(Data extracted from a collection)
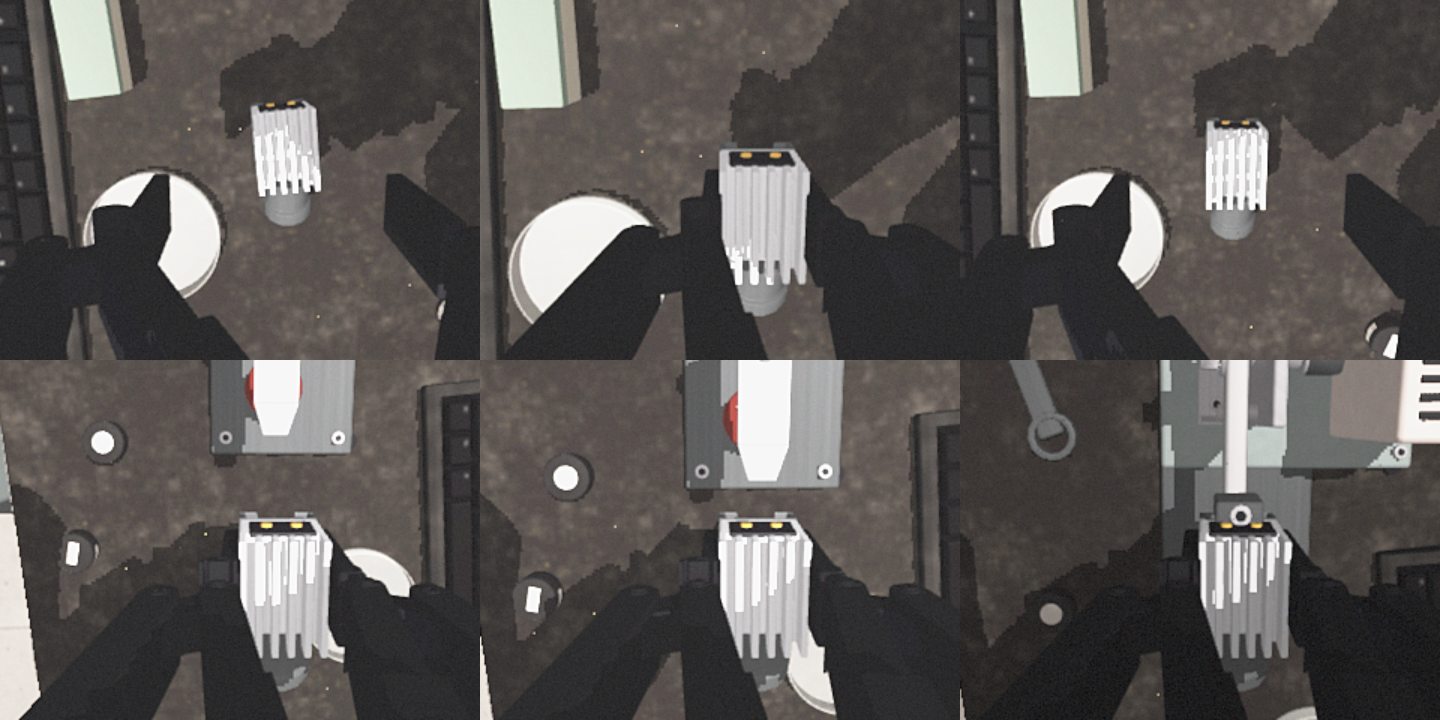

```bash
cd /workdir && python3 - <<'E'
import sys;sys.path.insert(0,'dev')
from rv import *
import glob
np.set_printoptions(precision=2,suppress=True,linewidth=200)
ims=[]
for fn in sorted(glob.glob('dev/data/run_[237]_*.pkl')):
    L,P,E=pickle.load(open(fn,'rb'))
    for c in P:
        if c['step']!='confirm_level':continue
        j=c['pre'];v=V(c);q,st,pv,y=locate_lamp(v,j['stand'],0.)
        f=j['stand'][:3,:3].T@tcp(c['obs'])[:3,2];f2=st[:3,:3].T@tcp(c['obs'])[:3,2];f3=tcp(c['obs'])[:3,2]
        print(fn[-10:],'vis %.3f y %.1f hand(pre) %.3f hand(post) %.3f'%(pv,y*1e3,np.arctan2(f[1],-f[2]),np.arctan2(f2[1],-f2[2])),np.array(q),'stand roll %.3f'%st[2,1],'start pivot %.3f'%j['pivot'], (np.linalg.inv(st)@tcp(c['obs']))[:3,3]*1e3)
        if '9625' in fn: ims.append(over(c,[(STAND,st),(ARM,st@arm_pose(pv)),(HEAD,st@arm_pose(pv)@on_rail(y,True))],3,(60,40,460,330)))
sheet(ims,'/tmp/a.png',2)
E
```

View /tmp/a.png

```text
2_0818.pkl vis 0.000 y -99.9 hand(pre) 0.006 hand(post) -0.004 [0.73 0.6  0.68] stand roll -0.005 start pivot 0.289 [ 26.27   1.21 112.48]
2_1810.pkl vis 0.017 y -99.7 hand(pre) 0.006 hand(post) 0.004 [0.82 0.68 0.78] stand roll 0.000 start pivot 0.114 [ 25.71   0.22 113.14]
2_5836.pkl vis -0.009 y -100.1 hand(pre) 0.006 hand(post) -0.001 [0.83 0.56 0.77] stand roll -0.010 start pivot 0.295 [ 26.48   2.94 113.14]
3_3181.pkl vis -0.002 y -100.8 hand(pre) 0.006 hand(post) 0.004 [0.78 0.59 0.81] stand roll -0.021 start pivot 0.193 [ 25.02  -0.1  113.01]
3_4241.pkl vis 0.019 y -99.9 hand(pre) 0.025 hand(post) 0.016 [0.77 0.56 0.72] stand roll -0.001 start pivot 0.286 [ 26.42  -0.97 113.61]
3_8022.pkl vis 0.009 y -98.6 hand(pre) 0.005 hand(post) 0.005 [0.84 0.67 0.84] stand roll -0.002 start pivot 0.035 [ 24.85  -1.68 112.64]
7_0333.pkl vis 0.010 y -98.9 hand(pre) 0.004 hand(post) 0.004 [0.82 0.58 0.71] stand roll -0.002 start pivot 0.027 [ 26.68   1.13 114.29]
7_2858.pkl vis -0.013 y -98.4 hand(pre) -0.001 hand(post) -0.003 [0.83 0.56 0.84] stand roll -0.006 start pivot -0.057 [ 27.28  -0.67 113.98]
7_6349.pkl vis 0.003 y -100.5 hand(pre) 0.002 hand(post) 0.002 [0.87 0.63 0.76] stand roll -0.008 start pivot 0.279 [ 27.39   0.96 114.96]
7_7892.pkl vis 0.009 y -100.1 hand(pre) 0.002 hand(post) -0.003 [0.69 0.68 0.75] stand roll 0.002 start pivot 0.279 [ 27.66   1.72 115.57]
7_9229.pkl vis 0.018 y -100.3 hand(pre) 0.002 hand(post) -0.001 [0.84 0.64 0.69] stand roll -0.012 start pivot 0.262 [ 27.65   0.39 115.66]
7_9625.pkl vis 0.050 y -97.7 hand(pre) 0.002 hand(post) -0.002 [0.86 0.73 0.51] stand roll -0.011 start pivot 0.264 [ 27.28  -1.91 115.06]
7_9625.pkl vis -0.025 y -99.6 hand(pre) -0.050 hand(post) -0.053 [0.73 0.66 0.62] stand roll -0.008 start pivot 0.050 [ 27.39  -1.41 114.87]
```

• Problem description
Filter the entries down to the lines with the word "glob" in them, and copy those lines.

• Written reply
import glob
for fn in sorted(glob.glob('dev/data/run_[237]_*.pkl')):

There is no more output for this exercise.